Николай Иванович подолгу расспрашивал меня о Панине, о Колышкине, о Репине – ему интересен был каждый. Он был легок на подъем, не боялся никакой работы, и мы все полюбили его.

Но вот беда: у Николая Ивановича была жена. Когда-то в гороно Зимин обрадовал меня тем, что «одним ударом» дал мне двух преподавателей – физика и историка. Да, тогда я очень рад был не только Николаю Ивановичу, но и его жене. Однако с тех пор радость моя померкла.

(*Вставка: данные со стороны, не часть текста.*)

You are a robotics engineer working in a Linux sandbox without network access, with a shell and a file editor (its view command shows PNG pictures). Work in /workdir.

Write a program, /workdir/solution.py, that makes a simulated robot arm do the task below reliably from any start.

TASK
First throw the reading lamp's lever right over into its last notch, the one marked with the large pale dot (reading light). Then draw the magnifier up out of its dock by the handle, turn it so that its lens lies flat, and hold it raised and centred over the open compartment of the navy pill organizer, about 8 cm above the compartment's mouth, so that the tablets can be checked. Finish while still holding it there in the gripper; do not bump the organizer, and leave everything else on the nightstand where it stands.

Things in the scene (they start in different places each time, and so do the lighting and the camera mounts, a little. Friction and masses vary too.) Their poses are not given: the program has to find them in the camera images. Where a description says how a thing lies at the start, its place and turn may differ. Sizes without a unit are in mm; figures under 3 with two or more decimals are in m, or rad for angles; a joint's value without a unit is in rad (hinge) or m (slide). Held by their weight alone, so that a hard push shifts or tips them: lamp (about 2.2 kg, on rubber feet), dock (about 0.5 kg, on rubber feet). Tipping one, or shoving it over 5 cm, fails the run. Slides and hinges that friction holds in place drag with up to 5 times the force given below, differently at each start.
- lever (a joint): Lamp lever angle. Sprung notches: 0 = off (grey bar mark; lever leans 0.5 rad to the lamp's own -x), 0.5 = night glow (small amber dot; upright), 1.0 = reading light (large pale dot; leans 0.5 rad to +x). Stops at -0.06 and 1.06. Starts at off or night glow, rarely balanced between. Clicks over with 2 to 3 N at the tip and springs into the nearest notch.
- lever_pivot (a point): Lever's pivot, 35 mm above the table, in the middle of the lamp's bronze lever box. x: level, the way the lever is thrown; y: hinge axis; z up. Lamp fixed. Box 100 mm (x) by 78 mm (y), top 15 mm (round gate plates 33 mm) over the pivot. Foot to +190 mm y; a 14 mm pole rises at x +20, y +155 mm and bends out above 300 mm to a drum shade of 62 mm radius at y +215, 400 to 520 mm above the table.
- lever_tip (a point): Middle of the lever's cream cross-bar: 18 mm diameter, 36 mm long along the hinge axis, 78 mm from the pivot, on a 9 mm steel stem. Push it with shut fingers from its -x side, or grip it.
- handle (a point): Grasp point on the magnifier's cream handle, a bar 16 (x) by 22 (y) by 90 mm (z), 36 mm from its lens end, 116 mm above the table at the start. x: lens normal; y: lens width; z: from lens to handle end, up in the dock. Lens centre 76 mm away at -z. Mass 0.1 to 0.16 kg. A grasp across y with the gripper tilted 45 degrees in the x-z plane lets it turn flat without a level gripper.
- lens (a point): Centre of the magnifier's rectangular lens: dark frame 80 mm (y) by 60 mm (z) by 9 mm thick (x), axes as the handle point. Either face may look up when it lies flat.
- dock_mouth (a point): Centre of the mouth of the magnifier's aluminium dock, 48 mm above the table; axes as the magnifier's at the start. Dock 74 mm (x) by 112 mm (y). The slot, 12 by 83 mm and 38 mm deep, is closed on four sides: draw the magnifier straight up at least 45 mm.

Жену Николая Ивановича звали Елена Григорьевна. Она была красивая, молодая – еще моложе Николая Ивановича, – но мы быстро убедились, что ее характер совсем не соответствовал ни внешности, ни возрасту. Такой характер был бы впору злой, сварливой старухе.

Она приходила в школу хмурая, сердитая. Она никогда не говорила: «Нынче плохая погода». Нет, она выражалась так: «Какой гнусный, мерзкий, отвратительный день!» Она не говорила попросту: «Я устала». Нет, она заявляла мстительно, точно кому-то в укор и назло: «Замучилась, как собака!» Или: «У меня мерзкое настроение». О ребятах она говорила: «Ничего не понимают, тупые, неспособные», «Зачем нас сюда понесло? Ничего глупее нельзя было выдумать!» Она повторяла все это в учительской изо дня в день, громко и раздраженно.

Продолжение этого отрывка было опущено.